Now, while we’ve all been cooking away over the chicken and lamb, Rupen has been working on the dessert of rice pudding with mango mousse. The key to rice pudding is to heat the milk first and then add rice. Once the rice has cooked, add the sugar and cardamom and nuts. Adding sugar will slow down the cooking process so it should come at the end. Thank Rupen for that important tip! I’ve been doing it wrong all this time.

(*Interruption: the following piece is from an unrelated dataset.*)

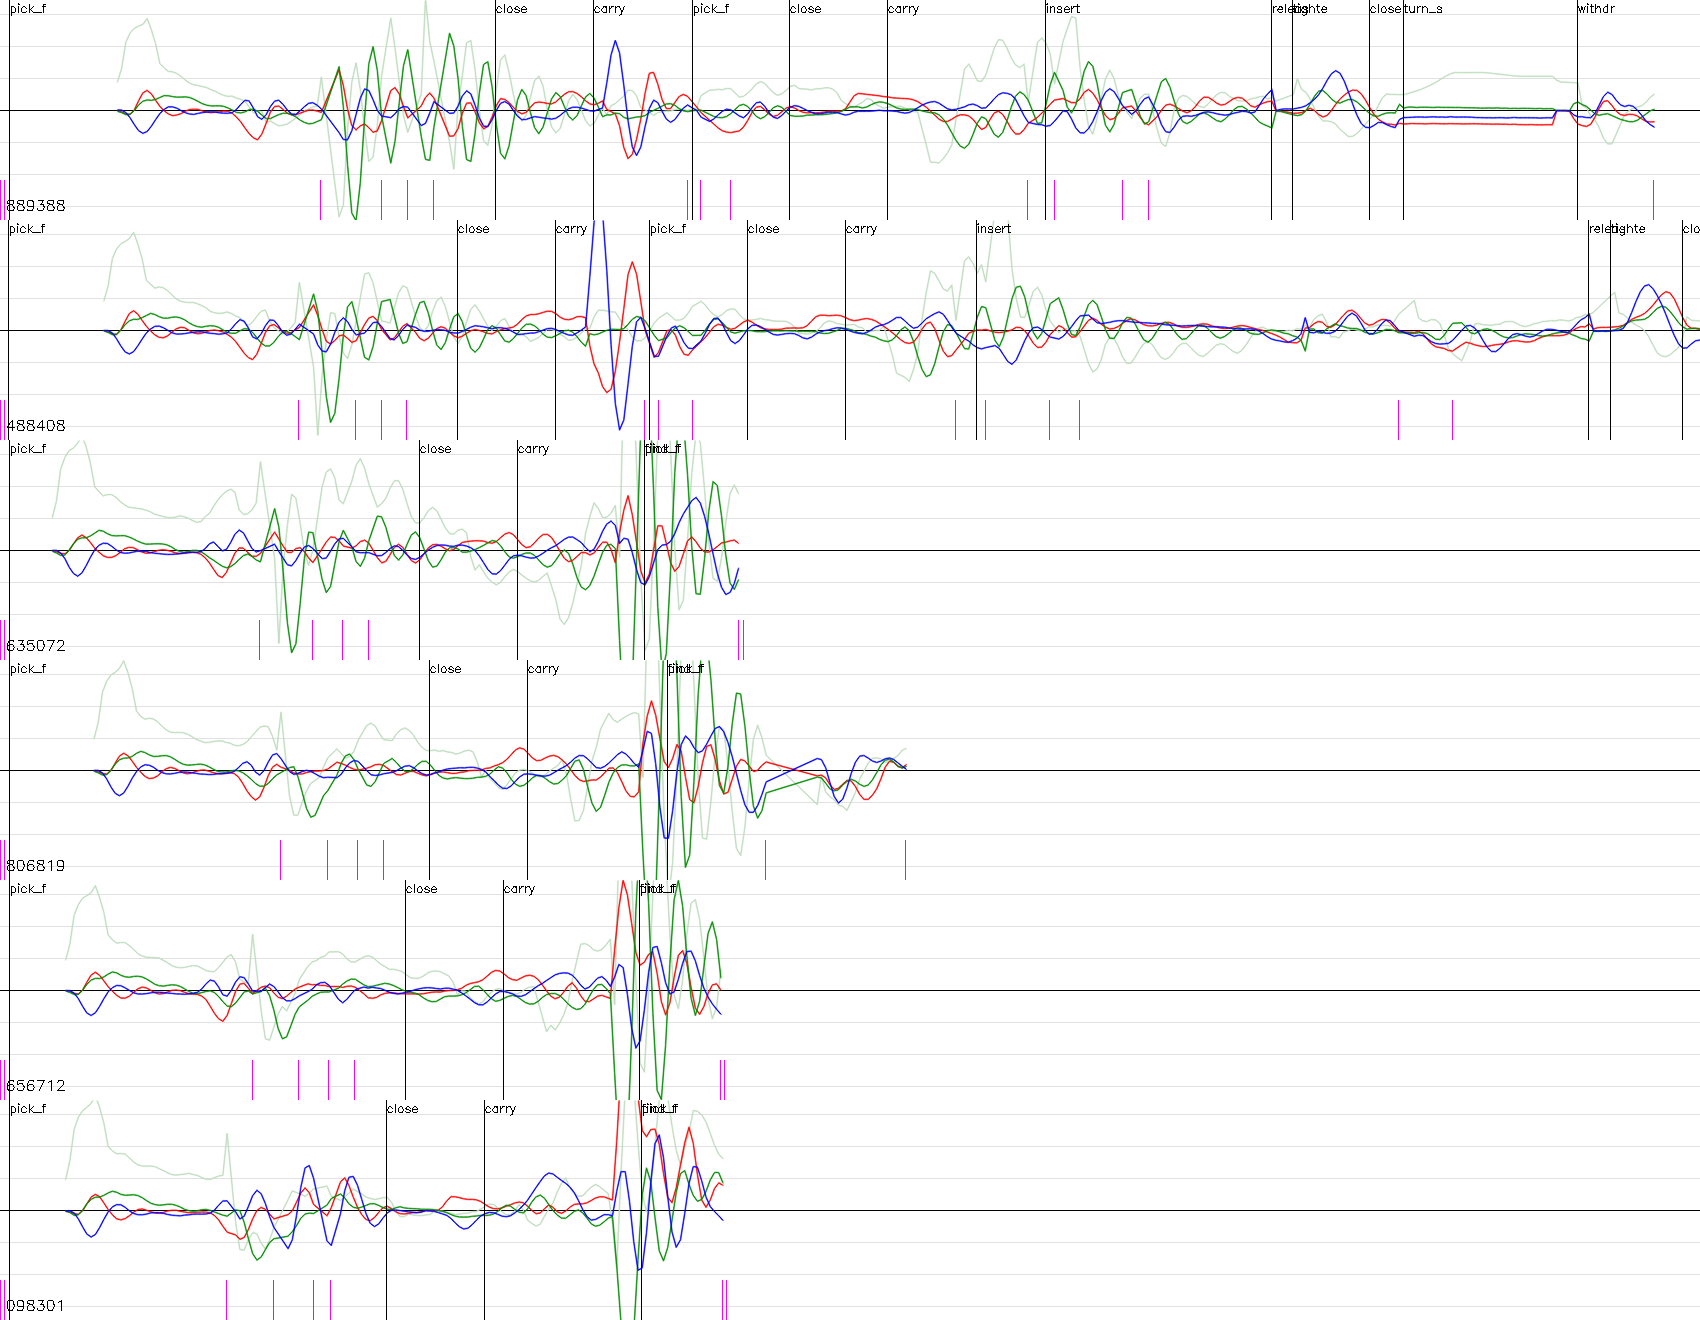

See how that rice pudding shines! The top layer of mango mousse was creamy with just the right amount of sweetness.

I was stuffed by the end of the night but Indian rice pudding is not as sweet as American rice pudding so I managed a few bites of that creamy goodness. And canned Alphonso mangoes from a good Indian market are amazing. As close to right off the tree as you’ll get.

I really enjoyed this class, but I didn’t want to stop there, so I also experimented with another dish in Rupen’s cookbook for a recent dinner party with some out-of-town friends. I made the fish and mango curry. This dish called for green mango which I am very familiar with thanks to my time in the Dominican Republic, but for the first time ever, all the mango I found in the grocery store were ripe! That never happens. I was also having trouble finding curry leaves which have a bright lemony and floral flavor. I went to a mostly Latino supermarket and struck out. I was running low on time and considered substituting the curry leaves with bay leaves but it would have seriously altered the dish so I made a second supermarket run. And so glad I did! When I hit the Asian supermarket, I found both green mangoes and curry leaves.

Awesome fish and mango curry.

None of these meals would have been the same without the proper ingredients. One day, I hope to make and eat them in India. A culinary adventure through this fascinating, complex and stimulating country is on my bucket list. But until then, I will take advantage of living in DC where I can access all kinds of international markets that allow me to experiment with authentic flavors from around the world. No cuisine should be too intimidating to try. Ask for help if you need it but never be afraid to explore, in or out of the kitchen! More than likely you’ll end up with some delicious new dishes to add to your repertoire.